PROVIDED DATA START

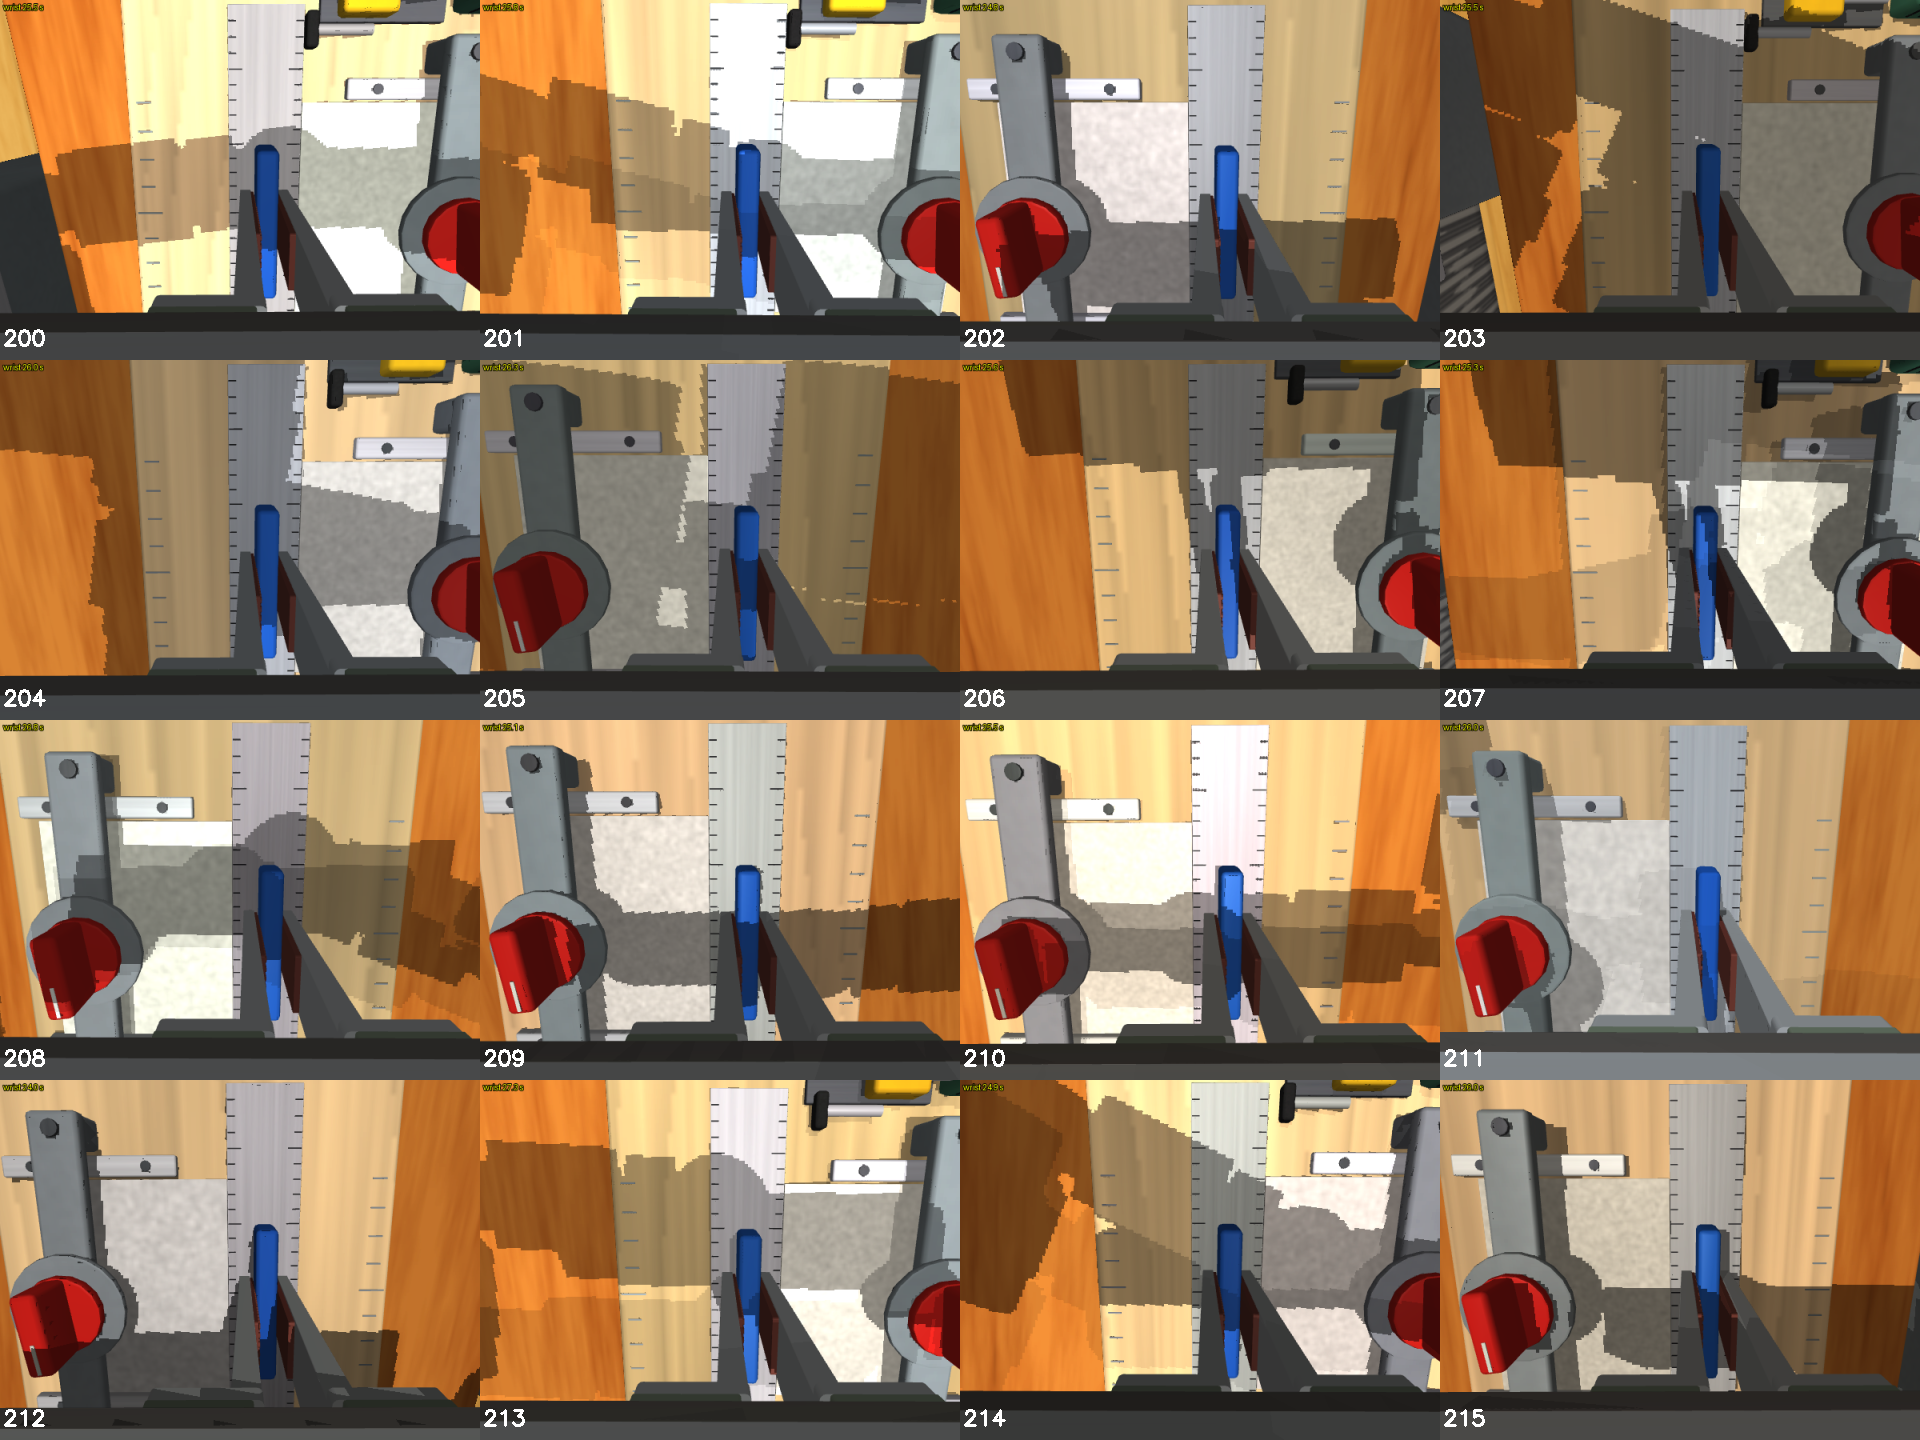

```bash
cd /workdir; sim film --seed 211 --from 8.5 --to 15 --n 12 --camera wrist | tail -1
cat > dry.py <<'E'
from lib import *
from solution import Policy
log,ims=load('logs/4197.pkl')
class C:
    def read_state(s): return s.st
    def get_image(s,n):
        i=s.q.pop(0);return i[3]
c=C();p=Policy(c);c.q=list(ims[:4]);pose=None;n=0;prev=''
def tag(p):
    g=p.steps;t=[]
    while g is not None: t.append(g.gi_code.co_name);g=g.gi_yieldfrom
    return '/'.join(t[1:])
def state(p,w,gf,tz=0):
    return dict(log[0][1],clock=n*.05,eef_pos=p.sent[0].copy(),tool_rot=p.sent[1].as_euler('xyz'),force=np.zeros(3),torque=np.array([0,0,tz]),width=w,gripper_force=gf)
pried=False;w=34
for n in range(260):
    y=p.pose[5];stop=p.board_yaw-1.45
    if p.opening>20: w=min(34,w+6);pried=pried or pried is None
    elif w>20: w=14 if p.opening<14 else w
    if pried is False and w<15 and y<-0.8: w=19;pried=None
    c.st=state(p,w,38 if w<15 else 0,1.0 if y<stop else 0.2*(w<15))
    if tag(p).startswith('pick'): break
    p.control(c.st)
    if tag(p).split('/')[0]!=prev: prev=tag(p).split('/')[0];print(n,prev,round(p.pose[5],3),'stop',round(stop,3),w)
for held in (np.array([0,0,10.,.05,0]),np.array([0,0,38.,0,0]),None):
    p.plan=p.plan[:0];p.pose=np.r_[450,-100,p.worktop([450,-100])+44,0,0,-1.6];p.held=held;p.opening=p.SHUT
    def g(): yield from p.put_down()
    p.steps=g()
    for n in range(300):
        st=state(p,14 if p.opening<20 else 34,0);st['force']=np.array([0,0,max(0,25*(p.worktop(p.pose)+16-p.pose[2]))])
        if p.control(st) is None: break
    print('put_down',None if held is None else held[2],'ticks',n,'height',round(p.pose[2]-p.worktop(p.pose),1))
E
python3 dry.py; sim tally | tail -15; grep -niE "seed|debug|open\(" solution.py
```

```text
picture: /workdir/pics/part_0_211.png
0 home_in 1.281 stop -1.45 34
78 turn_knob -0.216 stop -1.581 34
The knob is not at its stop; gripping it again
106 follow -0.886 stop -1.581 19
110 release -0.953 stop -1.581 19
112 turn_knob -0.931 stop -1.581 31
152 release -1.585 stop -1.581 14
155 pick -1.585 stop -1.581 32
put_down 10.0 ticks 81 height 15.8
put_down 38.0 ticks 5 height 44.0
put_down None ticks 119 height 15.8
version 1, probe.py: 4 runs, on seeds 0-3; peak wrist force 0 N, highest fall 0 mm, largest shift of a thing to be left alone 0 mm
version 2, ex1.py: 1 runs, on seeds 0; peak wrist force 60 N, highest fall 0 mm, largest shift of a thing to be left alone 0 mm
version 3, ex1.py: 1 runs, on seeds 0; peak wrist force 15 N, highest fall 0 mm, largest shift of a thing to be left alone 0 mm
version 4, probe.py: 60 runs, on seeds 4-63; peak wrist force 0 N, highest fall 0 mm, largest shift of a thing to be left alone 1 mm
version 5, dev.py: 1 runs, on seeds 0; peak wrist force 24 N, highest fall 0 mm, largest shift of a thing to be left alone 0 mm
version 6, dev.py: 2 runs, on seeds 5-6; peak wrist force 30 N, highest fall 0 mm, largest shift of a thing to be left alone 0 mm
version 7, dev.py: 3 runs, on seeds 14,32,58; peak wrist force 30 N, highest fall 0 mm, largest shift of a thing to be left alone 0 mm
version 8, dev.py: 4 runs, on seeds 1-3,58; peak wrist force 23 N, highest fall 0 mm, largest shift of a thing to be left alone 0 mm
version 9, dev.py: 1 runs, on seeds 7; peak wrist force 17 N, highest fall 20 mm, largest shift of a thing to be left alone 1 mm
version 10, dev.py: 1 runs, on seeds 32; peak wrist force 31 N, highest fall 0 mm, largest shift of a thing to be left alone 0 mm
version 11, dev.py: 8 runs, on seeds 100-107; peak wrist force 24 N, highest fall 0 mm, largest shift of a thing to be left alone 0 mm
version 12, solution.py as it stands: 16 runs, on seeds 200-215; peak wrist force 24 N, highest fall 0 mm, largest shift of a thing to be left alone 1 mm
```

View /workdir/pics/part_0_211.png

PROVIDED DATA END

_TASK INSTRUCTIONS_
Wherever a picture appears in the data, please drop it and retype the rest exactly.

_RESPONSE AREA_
```bash
cd /workdir; sim film --seed 211 --from 8.5 --to 15 --n 12 --camera wrist | tail -1
cat > dry.py <<'E'
from lib import *
from solution import Policy
log,ims=load('logs/4197.pkl')
class C:
    def read_state(s): return s.st
    def get_image(s,n):
        i=s.q.pop(0);return i[3]
c=C();p=Policy(c);c.q=list(ims[:4]);pose=None;n=0;prev=''
def tag(p):
    g=p.steps;t=[]
    while g is not None: t.append(g.gi_code.co_name);g=g.gi_yieldfrom
    return '/'.join(t[1:])
def state(p,w,gf,tz=0):
    return dict(log[0][1],clock=n*.05,eef_pos=p.sent[0].copy(),tool_rot=p.sent[1].as_euler('xyz'),force=np.zeros(3),torque=np.array([0,0,tz]),width=w,gripper_force=gf)
pried=False;w=34
for n in range(260):
    y=p.pose[5];stop=p.board_yaw-1.45
    if p.opening>20: w=min(34,w+6);pried=pried or pried is None
    elif w>20: w=14 if p.opening<14 else w
    if pried is False and w<15 and y<-0.8: w=19;pried=None
    c.st=state(p,w,38 if w<15 else 0,1.0 if y<stop else 0.2*(w<15))
    if tag(p).startswith('pick'): break
    p.control(c.st)
    if tag(p).split('/')[0]!=prev: prev=tag(p).split('/')[0];print(n,prev,round(p.pose[5],3),'stop',round(stop,3),w)
for held in (np.array([0,0,10.,.05,0]),np.array([0,0,38.,0,0]),None):
    p.plan=p.plan[:0];p.pose=np.r_[450,-100,p.worktop([450,-100])+44,0,0,-1.6];p.held=held;p.opening=p.SHUT
    def g(): yield from p.put_down()
    p.steps=g()
    for n in range(300):
        st=state(p,14 if p.opening<20 else 34,0);st['force']=np.array([0,0,max(0,25*(p.worktop(p.pose)+16-p.pose[2]))])
        if p.control(st) is None: break
    print('put_down',None if held is None else held[2],'ticks',n,'height',round(p.pose[2]-p.worktop(p.pose),1))
E
python3 dry.py; sim tally | tail -15; grep -niE "seed|debug|open\(" solution.py
```

```text
picture: /workdir/pics/part_0_211.png
0 home_in 1.281 stop -1.45 34
78 turn_knob -0.216 stop -1.581 34
The knob is not at its stop; gripping it again
106 follow -0.886 stop -1.581 19
110 release -0.953 stop -1.581 19
112 turn_knob -0.931 stop -1.581 31
152 release -1.585 stop -1.581 14
155 pick -1.585 stop -1.581 32
put_down 10.0 ticks 81 height 15.8
put_down 38.0 ticks 5 height 44.0
put_down None ticks 119 height 15.8
version 1, probe.py: 4 runs, on seeds 0-3; peak wrist force 0 N, highest fall 0 mm, largest shift of a thing to be left alone 0 mm
version 2, ex1.py: 1 runs, on seeds 0; peak wrist force 60 N, highest fall 0 mm, largest shift of a thing to be left alone 0 mm
version 3, ex1.py: 1 runs, on seeds 0; peak wrist force 15 N, highest fall 0 mm, largest shift of a thing to be left alone 0 mm
version 4, probe.py: 60 runs, on seeds 4-63; peak wrist force 0 N, highest fall 0 mm, largest shift of a thing to be left alone 1 mm
version 5, dev.py: 1 runs, on seeds 0; peak wrist force 24 N, highest fall 0 mm, largest shift of a thing to be left alone 0 mm
version 6, dev.py: 2 runs, on seeds 5-6; peak wrist force 30 N, highest fall 0 mm, largest shift of a thing to be left alone 0 mm
version 7, dev.py: 3 runs, on seeds 14,32,58; peak wrist force 30 N, highest fall 0 mm, largest shift of a thing to be left alone 0 mm
version 8, dev.py: 4 runs, on seeds 1-3,58; peak wrist force 23 N, highest fall 0 mm, largest shift of a thing to be left alone 0 mm
version 9, dev.py: 1 runs, on seeds 7; peak wrist force 17 N, highest fall 20 mm, largest shift of a thing to be left alone 1 mm
version 10, dev.py: 1 runs, on seeds 32; peak wrist force 31 N, highest fall 0 mm, largest shift of a thing to be left alone 0 mm
version 11, dev.py: 8 runs, on seeds 100-107; peak wrist force 24 N, highest fall 0 mm, largest shift of a thing to be left alone 0 mm
version 12, solution.py as it stands: 16 runs, on seeds 200-215; peak wrist force 24 N, highest fall 0 mm, largest shift of a thing to be left alone 1 mm
```

View /workdir/pics/part_0_211.png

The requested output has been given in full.